Douglas Knight #60: No. While plenty of cringeworthy hype has attached itself to the term, “NISQ” was originally coined, and is still used by experts, simply as a way to talk about what we can or can’t do before we have fault-tolerance. It’s not secret code for something other than that.

65. Scott Says:

ppnl #62: I’ll happily settle for lighting the path forward! 🙂

66. James Gallagher Says:

AdS/CFT is definitely one of the most hyped UNPHYSICAL ideas ever in all of Science – and the genius String Theory community are to blame – promoting a fantastical mathematical coincidence as if God himself couldn’t do any better!

We don’t live in anti-de Sitter Space so it should be dS/CFT, and a conformal field theory can easily be substituted for something as simple as a random process, so we really should just have dS/(Random Number Generator) as the more realistic and general model

67. Scott Says:

James Gallagher #66: Honest question—how well do you understand AdS/CFT?

68. Daniel Chantry Says:

Everything is part of the big puzzle, from maths 5o English and computer science to physicists…you cannot solve the things you want until all piece of the puzzle work together, so dont say, he is not one of us else you are shutting the door on a possibility.
Everything links like an electron to an atom.
If it connects on a particle level then it all connects on an educational level

69. John K Clark Says:

The fellow calling himself “String Theorist” seems to be saying that string theory is superior to computer science because the mathematics used is much more convoluted, and never mind the fact that all that advanced mathematics has never been able to find anything useful and string theory can’t produce even one testable prediction. As for me I say there is no point in adding more bells and whistles to the mathematics used than what is needed to get the job done.

John K Clark

70. Job Says:

The way to dismiss a whole field of study is to do so while praising the efforts of those involved.

If you just do it while personally attacking someone, in a here’s what I think of you and your field kind of way, nobody takes it seriously.

Also, you are only the intellectual others grant you to be. You can’t be forceful about it, it’s counterproductive.

These are basic observations.

71. Raoul Ohio Says:

ppnl #62

I have also thought “maybe there is something like Maxwell’s Demon” behind the empirical observation that certain engineering challenges seem to show a negative rate of progress. There are many very hard steps, maybe infinitely many, to get to something that works.

Is it like Zeno’s paradox, where you have a convergent series?
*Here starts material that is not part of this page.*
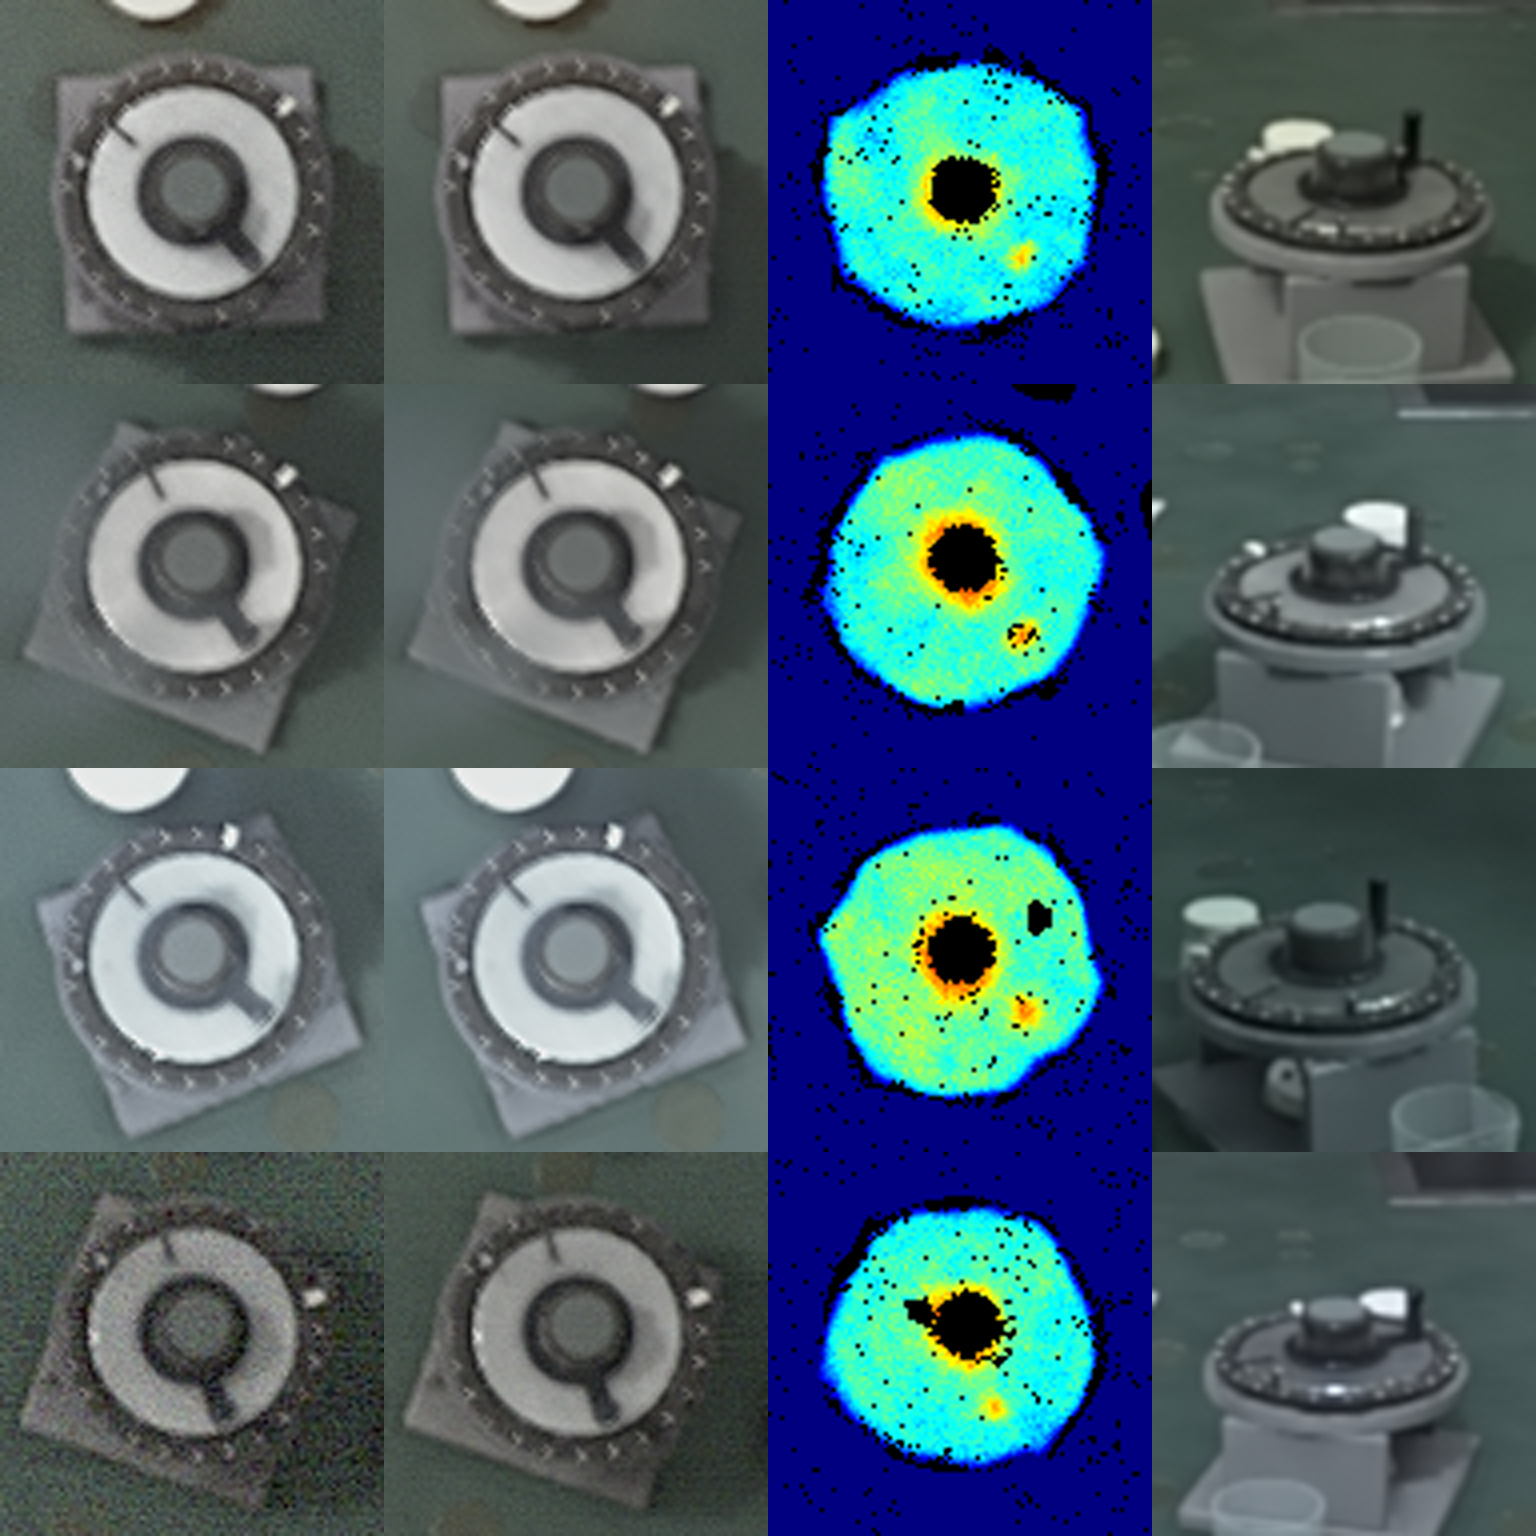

Or is it like the harmonic function, where you keep adding on smaller and smaller terms, but the sum is unbounded?

Two illustrative examples:

1. Controlled nuclear fusion: In my recollection, 60 years ago we would have free electricity in about 5 or 10 years. Now there might be “breakeven” in maybe 20 years.
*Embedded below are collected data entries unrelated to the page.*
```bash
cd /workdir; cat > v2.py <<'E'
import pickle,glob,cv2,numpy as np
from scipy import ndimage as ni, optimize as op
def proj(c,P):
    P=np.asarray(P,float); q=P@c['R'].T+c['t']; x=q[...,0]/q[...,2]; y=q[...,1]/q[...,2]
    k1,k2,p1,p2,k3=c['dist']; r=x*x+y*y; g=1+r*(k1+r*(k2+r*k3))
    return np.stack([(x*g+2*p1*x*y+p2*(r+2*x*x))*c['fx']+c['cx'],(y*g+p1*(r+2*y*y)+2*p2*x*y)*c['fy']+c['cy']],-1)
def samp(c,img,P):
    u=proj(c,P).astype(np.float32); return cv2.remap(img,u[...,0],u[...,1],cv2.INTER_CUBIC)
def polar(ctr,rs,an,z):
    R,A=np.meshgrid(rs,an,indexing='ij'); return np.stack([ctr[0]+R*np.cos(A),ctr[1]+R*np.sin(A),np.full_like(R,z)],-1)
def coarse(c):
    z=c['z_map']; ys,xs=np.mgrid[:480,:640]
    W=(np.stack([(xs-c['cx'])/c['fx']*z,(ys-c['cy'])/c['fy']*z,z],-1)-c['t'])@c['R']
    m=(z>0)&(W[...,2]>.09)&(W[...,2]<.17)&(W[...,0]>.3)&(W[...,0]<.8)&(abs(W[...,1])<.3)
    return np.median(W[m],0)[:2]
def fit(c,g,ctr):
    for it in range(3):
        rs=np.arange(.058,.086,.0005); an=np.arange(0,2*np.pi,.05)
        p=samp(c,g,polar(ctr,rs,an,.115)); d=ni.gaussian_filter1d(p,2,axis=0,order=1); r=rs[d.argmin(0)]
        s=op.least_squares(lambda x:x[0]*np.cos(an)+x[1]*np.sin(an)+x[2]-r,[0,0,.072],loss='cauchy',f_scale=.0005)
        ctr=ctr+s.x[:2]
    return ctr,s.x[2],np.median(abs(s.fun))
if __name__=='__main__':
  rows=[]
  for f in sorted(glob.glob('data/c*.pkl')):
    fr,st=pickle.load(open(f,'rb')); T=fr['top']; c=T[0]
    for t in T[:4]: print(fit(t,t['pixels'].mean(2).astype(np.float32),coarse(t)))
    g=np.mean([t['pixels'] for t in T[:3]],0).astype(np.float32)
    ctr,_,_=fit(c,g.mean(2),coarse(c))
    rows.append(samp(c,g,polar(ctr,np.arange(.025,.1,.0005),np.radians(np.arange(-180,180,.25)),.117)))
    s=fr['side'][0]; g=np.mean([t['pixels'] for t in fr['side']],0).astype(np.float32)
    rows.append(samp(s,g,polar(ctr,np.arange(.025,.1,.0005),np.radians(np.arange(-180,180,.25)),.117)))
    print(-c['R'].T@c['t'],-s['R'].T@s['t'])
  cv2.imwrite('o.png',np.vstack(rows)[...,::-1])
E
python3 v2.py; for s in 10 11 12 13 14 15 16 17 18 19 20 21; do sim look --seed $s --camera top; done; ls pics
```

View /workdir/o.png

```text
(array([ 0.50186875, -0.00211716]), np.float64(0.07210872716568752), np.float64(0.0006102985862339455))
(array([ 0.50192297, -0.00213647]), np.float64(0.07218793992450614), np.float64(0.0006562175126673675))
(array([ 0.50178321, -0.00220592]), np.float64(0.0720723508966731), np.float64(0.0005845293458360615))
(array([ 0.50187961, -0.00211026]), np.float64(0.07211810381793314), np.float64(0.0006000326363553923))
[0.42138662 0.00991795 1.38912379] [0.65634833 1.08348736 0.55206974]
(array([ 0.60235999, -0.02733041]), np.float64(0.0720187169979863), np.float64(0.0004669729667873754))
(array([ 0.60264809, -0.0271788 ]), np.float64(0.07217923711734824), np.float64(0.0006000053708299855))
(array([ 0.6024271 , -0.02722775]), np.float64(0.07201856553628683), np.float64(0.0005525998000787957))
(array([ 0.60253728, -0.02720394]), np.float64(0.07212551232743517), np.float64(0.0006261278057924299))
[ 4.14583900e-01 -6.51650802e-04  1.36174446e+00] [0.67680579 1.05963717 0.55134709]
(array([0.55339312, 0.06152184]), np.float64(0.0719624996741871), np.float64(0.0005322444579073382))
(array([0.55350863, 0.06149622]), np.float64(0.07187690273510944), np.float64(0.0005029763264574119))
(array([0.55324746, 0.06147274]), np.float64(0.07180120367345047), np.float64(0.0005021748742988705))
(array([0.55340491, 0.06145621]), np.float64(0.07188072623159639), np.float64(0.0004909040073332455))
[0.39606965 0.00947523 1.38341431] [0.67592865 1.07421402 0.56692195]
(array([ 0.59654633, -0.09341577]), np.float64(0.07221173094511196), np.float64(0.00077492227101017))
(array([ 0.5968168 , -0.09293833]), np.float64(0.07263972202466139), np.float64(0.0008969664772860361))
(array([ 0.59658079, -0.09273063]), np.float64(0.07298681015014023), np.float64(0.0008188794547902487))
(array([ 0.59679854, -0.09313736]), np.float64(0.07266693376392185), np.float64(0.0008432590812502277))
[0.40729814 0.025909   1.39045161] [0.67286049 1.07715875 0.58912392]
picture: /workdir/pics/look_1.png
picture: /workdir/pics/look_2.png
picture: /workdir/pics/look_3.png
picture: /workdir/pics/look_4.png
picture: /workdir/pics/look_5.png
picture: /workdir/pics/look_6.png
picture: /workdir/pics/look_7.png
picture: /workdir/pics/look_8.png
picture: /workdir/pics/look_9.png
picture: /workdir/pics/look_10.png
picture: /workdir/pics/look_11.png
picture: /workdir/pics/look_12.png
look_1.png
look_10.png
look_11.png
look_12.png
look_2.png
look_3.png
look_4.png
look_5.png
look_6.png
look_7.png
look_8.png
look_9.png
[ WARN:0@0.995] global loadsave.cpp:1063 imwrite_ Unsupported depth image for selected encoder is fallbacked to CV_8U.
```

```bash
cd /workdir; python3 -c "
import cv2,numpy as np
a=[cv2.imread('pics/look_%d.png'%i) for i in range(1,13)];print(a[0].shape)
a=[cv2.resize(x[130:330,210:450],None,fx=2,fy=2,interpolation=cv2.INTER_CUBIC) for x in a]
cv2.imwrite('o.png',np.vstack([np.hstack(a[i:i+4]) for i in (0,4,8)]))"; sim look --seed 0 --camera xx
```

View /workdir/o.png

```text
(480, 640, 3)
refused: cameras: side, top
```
2. Quantum computing: There have been regular announcements of different flavors of “Quantum Supremacy” from Google, IBM, startups in strip malls, and whatnot. For each, we debate “did it calculate anything?”, “is it faster than an Apple II?”, etc. Sometimes it turns out that if you squint, right at twilight, that it kind of works on some problem invented to utilize the contraption. So there’s that. But the time frame for “when can I get one at newegg to do some factoring” seems to growing.

Either or both of these worthy endeavours might turn out to be like:

A: Building an airplane: a lot of people got banged up for decades, but now they got it figured out.

B: Transmuting lead into gold: Alchemists hung in there for millennia without much luck. Along the way, however, they invented chemistry (giving hope that String Theorists might figure something out).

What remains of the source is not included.